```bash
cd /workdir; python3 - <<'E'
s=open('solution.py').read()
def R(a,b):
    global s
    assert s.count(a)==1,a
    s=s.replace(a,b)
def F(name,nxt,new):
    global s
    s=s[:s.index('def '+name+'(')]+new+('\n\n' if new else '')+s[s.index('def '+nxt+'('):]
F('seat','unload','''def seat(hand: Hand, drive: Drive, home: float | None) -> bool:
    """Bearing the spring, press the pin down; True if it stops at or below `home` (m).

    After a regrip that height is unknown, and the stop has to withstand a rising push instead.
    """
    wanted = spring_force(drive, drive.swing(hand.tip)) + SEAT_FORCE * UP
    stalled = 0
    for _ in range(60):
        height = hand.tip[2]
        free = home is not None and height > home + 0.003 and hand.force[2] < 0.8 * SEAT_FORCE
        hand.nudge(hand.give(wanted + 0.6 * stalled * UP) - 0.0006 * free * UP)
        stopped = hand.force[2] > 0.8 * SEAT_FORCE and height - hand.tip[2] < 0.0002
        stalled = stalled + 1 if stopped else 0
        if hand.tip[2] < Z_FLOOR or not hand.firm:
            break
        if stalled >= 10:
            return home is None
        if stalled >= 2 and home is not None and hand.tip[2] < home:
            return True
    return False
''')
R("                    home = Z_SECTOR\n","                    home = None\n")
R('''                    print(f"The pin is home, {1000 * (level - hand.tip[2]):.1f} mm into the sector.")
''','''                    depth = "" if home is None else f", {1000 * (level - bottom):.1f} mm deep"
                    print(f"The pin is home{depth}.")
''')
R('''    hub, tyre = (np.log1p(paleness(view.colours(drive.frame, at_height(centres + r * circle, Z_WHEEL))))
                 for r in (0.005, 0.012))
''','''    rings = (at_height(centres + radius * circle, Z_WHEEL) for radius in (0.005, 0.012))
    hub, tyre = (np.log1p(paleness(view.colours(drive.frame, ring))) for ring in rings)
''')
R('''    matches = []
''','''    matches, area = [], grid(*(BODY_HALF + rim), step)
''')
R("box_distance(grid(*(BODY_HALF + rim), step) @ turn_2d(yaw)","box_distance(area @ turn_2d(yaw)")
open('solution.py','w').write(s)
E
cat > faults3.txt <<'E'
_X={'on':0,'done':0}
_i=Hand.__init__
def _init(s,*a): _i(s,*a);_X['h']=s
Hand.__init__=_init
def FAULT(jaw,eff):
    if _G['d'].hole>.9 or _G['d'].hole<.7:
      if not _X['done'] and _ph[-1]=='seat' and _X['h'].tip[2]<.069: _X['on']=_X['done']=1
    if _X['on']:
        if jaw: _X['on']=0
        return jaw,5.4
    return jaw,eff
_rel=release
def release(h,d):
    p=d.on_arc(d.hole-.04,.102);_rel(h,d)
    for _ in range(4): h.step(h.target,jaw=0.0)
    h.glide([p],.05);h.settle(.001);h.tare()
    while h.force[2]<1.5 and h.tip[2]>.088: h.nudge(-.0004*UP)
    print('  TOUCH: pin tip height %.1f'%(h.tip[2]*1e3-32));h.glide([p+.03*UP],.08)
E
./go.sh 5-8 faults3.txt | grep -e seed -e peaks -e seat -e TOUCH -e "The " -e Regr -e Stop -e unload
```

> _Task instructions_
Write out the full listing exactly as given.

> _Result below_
```bash
cd /workdir; python3 - <<'E'
s=open('solution.py').read()
def R(a,b):
    global s
    assert s.count(a)==1,a
    s=s.replace(a,b)
def F(name,nxt,new):
    global s
    s=s[:s.index('def '+name+'(')]+new+('\n\n' if new else '')+s[s.index('def '+nxt+'('):]
F('seat','unload','''def seat(hand: Hand, drive: Drive, home: float | None) -> bool:
    """Bearing the spring, press the pin down; True if it stops at or below `home` (m).

    After a regrip that height is unknown, and the stop has to withstand a rising push instead.
    """
    wanted = spring_force(drive, drive.swing(hand.tip)) + SEAT_FORCE * UP
    stalled = 0
    for _ in range(60):
        height = hand.tip[2]
        free = home is not None and height > home + 0.003 and hand.force[2] < 0.8 * SEAT_FORCE
        hand.nudge(hand.give(wanted + 0.6 * stalled * UP) - 0.0006 * free * UP)
        stopped = hand.force[2] > 0.8 * SEAT_FORCE and height - hand.tip[2] < 0.0002
        stalled = stalled + 1 if stopped else 0
        if hand.tip[2] < Z_FLOOR or not hand.firm:
            break
        if stalled >= 10:
            return home is None
        if stalled >= 2 and home is not None and hand.tip[2] < home:
            return True
    return False
''')
R("                    home = Z_SECTOR\n","                    home = None\n")
R('''                    print(f"The pin is home, {1000 * (level - hand.tip[2]):.1f} mm into the sector.")
''','''                    depth = "" if home is None else f", {1000 * (level - bottom):.1f} mm deep"
                    print(f"The pin is home{depth}.")
''')
R('''    hub, tyre = (np.log1p(paleness(view.colours(drive.frame, at_height(centres + r * circle, Z_WHEEL))))
                 for r in (0.005, 0.012))
''','''    rings = (at_height(centres + radius * circle, Z_WHEEL) for radius in (0.005, 0.012))
    hub, tyre = (np.log1p(paleness(view.colours(drive.frame, ring))) for ring in rings)
''')
R('''    matches = []
''','''    matches, area = [], grid(*(BODY_HALF + rim), step)
''')
R("box_distance(grid(*(BODY_HALF + rim), step) @ turn_2d(yaw)","box_distance(area @ turn_2d(yaw)")
open('solution.py','w').write(s)
E
cat > faults3.txt <<'E'
_X={'on':0,'done':0}
_i=Hand.__init__
def _init(s,*a): _i(s,*a);_X['h']=s
Hand.__init__=_init
def FAULT(jaw,eff):
    if _G['d'].hole>.9 or _G['d'].hole<.7:
      if not _X['done'] and _ph[-1]=='seat' and _X['h'].tip[2]<.069: _X['on']=_X['done']=1
    if _X['on']:
        if jaw: _X['on']=0
        return jaw,5.4
    return jaw,eff
_rel=release
def release(h,d):
    p=d.on_arc(d.hole-.04,.102);_rel(h,d)
    for _ in range(4): h.step(h.target,jaw=0.0)
    h.glide([p],.05);h.settle(.001);h.tare()
    while h.force[2]<1.5 and h.tip[2]>.088: h.nudge(-.0004*UP)
    print('  TOUCH: pin tip height %.1f'%(h.tip[2]*1e3-32));h.glide([p+.03*UP],.08)
E
./go.sh 5-8 faults3.txt | grep -e seed -e peaks -e seat -e TOUCH -e "The " -e Regr -e Stop -e unload
```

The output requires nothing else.